Невероятно амбициозным и велеречивым было и своеобразное пояснение Аксельрода на задачу «группы». Только через восемь лет, на Лондонском съезде партии, я увидел, как преломились эти его высказывания.
— Мы — маленький отряд армии, очутившийся на высокой горе, в безопасном месте, в то время как в долине ещё продолжается бой. С вершины мы следим за боем и благодаря преимуществам нашего положения, можем легко обозревать все поле битвы, оценивать общее положение. Но детали борьбы и положения в долине ускользают от нашего взора. Эти детали могут быть учтены только нашими товарищами, непосредственно ведущими бой. В интересах дела — необходима самая тесная связь и взаимный контроль между армией и отрядом её, заброшенным на вершину горы…
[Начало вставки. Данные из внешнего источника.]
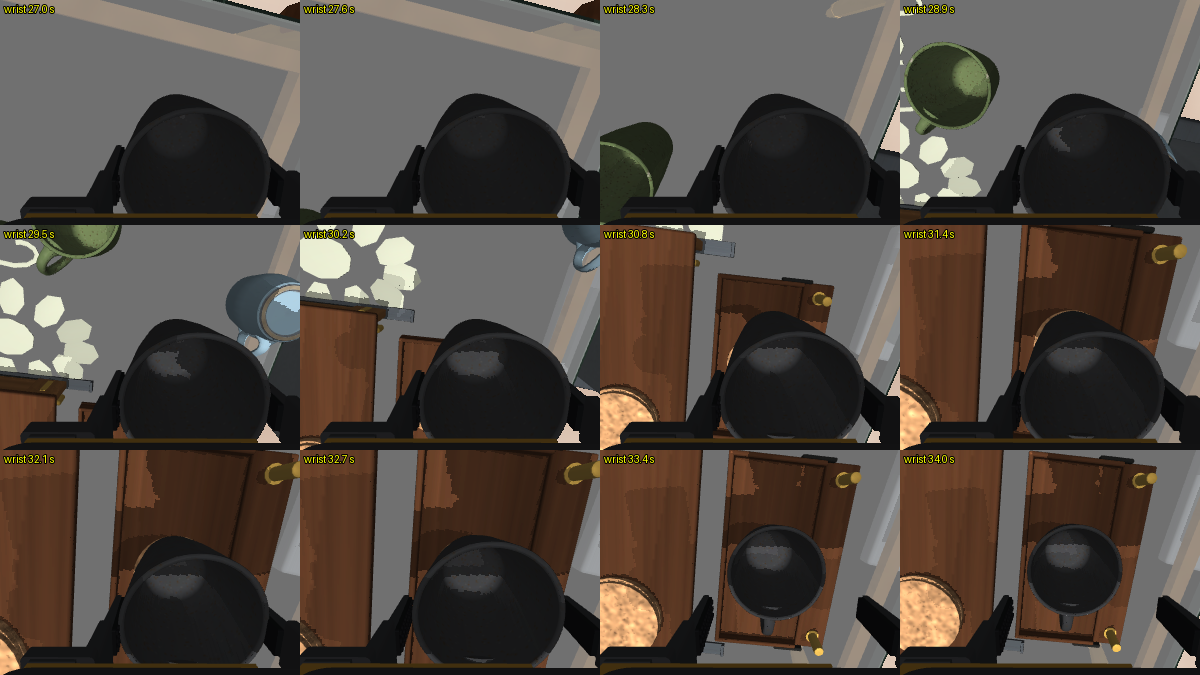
За свою жизнь я не написал ни одного стихотворения, у меня не было попыток писать беллетристику. Я всегда излагал факты, как я их видел, а потом пытался эти факты комментировать. Для меня что-то придумать, особенно так называемое художественное, образное, довольно сложно. Ткань научной прозы отторгает такие слишком смелые придумки. Поэтому не очень представляю, как в мемуарах или воспоминаниях писать слова «он сказал», «он дополнил», «он констатировал». Это значит точно и дословно помнить, включая особенности синтаксиса и лексики, высказывания того или иного человека. Вокруг меня за жизнь столько было произнесено слов и фраз, я сам столько всего сказал и произнес, как сейчас оказывается, имеющего огромное значение для истории моей страны, что совершенно отказываюсь в этих своих мемуарах от игривого диалога. Чего не сделаешь ради точности изложения!
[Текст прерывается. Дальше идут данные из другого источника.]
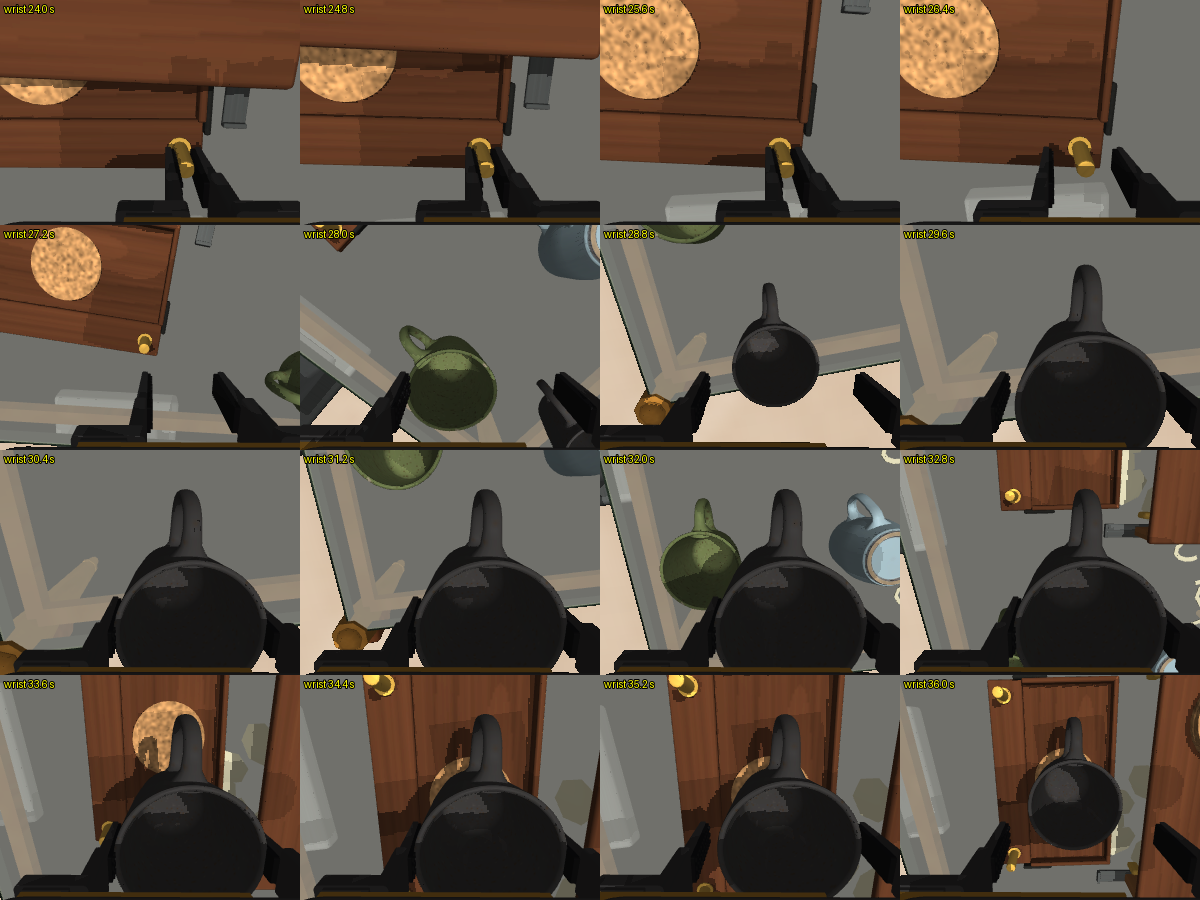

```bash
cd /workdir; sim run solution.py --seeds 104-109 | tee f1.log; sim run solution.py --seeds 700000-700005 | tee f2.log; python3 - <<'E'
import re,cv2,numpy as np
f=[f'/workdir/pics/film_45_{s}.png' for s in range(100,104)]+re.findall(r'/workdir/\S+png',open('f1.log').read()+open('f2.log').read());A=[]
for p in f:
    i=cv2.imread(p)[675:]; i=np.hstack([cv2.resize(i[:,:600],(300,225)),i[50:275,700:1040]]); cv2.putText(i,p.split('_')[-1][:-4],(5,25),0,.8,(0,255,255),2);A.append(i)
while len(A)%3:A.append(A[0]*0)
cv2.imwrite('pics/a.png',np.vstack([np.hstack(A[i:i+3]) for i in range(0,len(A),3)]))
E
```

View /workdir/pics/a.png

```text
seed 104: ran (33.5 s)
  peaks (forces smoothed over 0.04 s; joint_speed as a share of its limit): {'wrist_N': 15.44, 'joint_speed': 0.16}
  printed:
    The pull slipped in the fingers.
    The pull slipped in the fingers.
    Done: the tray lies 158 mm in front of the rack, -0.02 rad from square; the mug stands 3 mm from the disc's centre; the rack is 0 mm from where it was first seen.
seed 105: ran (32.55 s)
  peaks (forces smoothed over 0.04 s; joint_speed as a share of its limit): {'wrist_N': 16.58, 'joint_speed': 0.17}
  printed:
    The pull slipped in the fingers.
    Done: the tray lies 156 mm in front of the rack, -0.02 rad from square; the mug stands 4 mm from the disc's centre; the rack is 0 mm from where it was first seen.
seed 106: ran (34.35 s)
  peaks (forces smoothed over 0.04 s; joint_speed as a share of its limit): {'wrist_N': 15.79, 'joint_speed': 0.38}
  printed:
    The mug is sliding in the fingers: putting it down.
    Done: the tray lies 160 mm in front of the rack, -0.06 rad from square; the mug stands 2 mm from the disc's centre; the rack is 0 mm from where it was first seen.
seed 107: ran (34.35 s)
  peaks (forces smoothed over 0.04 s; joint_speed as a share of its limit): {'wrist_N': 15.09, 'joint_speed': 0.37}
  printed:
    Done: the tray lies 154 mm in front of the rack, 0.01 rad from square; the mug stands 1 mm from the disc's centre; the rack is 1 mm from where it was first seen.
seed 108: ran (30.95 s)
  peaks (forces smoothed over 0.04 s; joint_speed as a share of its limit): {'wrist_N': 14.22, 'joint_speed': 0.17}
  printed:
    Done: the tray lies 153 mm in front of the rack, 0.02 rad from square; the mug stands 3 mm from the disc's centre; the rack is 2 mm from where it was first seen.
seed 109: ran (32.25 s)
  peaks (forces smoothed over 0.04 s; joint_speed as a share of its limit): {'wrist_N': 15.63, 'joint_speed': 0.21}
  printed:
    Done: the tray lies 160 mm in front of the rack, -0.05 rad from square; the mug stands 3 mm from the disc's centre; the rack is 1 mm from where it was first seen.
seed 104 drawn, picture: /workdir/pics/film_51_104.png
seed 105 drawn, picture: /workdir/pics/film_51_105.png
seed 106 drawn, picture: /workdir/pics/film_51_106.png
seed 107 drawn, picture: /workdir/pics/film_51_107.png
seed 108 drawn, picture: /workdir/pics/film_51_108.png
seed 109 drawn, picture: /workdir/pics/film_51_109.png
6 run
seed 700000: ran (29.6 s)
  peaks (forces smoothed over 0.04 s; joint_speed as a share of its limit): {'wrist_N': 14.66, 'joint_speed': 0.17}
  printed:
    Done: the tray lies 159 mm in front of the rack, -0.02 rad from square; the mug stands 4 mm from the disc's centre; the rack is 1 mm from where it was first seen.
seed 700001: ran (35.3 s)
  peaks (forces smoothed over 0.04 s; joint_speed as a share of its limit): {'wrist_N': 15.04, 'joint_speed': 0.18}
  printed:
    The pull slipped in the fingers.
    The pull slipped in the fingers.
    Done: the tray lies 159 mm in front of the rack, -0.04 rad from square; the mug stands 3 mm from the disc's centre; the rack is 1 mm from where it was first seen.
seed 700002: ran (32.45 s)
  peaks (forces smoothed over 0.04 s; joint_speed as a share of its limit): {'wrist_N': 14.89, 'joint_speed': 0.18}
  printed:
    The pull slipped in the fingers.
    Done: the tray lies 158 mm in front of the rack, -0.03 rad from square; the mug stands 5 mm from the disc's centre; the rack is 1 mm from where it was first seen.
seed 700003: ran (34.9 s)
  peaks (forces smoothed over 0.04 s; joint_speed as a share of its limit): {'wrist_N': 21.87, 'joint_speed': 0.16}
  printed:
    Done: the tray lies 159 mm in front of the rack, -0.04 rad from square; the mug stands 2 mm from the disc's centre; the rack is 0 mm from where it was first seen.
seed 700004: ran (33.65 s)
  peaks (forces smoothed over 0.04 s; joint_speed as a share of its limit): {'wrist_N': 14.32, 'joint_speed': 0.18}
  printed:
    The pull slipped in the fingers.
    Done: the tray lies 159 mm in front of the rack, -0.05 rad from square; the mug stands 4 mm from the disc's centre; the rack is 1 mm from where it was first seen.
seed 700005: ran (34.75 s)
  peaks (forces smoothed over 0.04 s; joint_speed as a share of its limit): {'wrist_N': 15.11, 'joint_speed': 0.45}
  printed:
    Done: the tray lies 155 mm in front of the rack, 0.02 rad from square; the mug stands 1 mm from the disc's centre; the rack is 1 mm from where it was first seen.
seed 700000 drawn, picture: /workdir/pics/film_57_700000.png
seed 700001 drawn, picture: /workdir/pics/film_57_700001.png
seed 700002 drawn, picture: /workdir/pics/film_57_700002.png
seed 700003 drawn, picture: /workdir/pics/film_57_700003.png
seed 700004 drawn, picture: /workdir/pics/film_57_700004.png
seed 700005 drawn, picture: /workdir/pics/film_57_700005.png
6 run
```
Я не помню всего этого. Другие, может быть, и помнят, я — нет. Это особенность моего мировосприятия. Потом я всегда полагался на стенограммы партийных съездов и конференций. Наличие этих добросовестнейших стенограмм всегда несколько расслабляет память, по крайней мере, появляется определённый стимул, охраняя сознание, не держать в памяти бесконечных разговоров в их словесной, бытовой интерпретации. В памяти надо держать только мысль, по которой всегда можно восстановить и реконструировать сказанное слово.
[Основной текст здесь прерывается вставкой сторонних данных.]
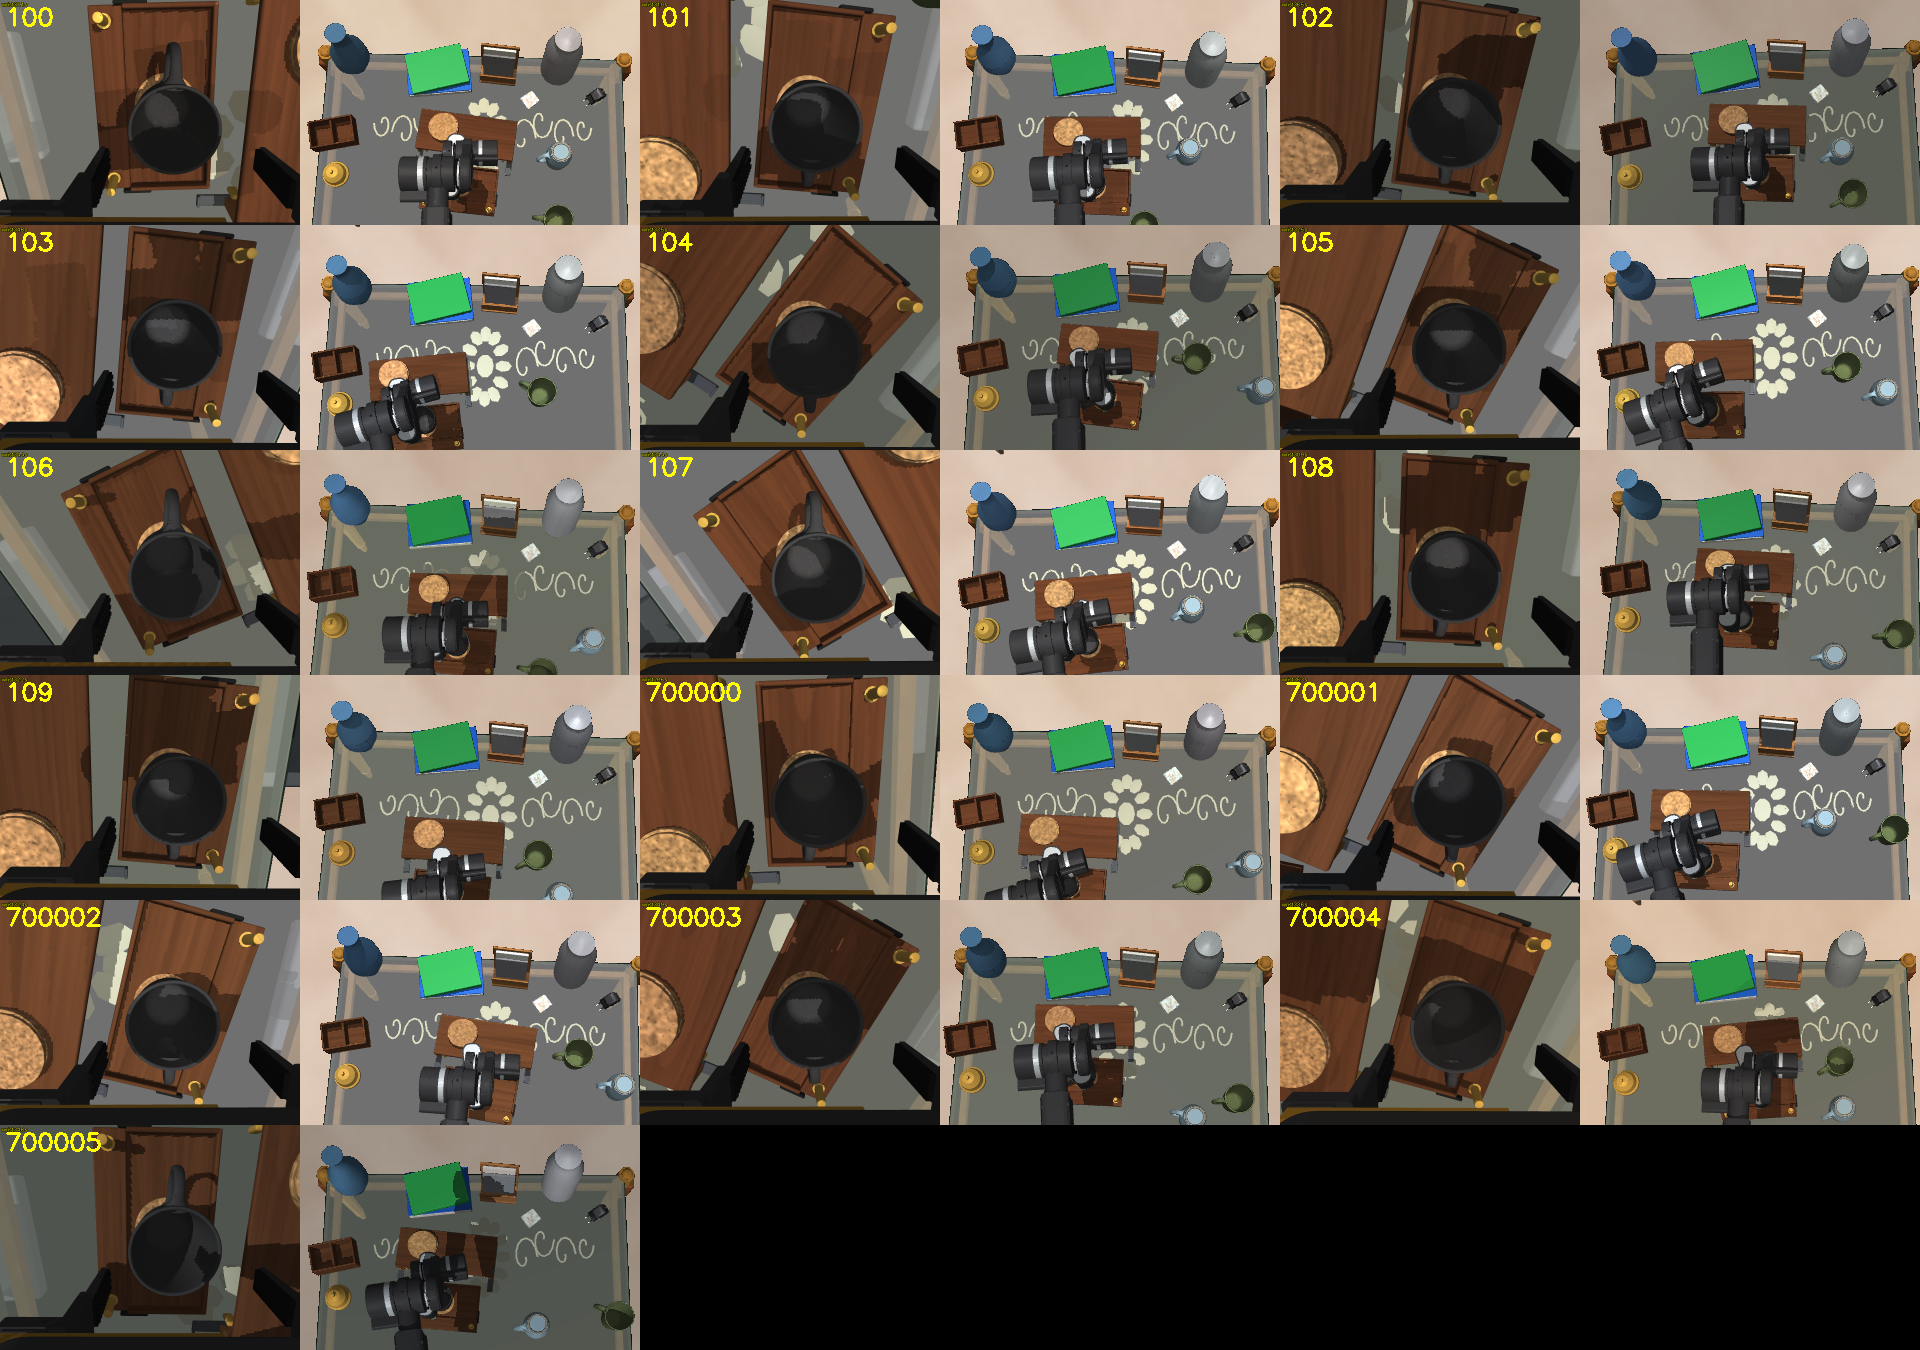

Достоверно только то, что я написал. Но если в обладающих определённой точностью чужих статьях и воспоминаниях есть какие-то «разговоры», оброненные «реплики», мои и чужие высказывания, способные оживить это мое повествование и придать ему определённую беллетристическую легкость и свободу, я не стану протестовать, коли опытный редактор осторожно внесет их в мой собственный текст. Что там уже пишут или вскоре предусмотрительно напишут мои родственники, друзья, недруги, политические оппоненты? Наверняка даже Надежда Константиновна после моей смерти не откажет себе в мрачном удовольствии написать обо мне воспоминания. Последним, если они не подвергнутся узколобой политической цензуре, следует верить. Надежда Константиновна, пожалуй, единственный человек, которого мне больно оставлять одного на этом свете. Но это к слову.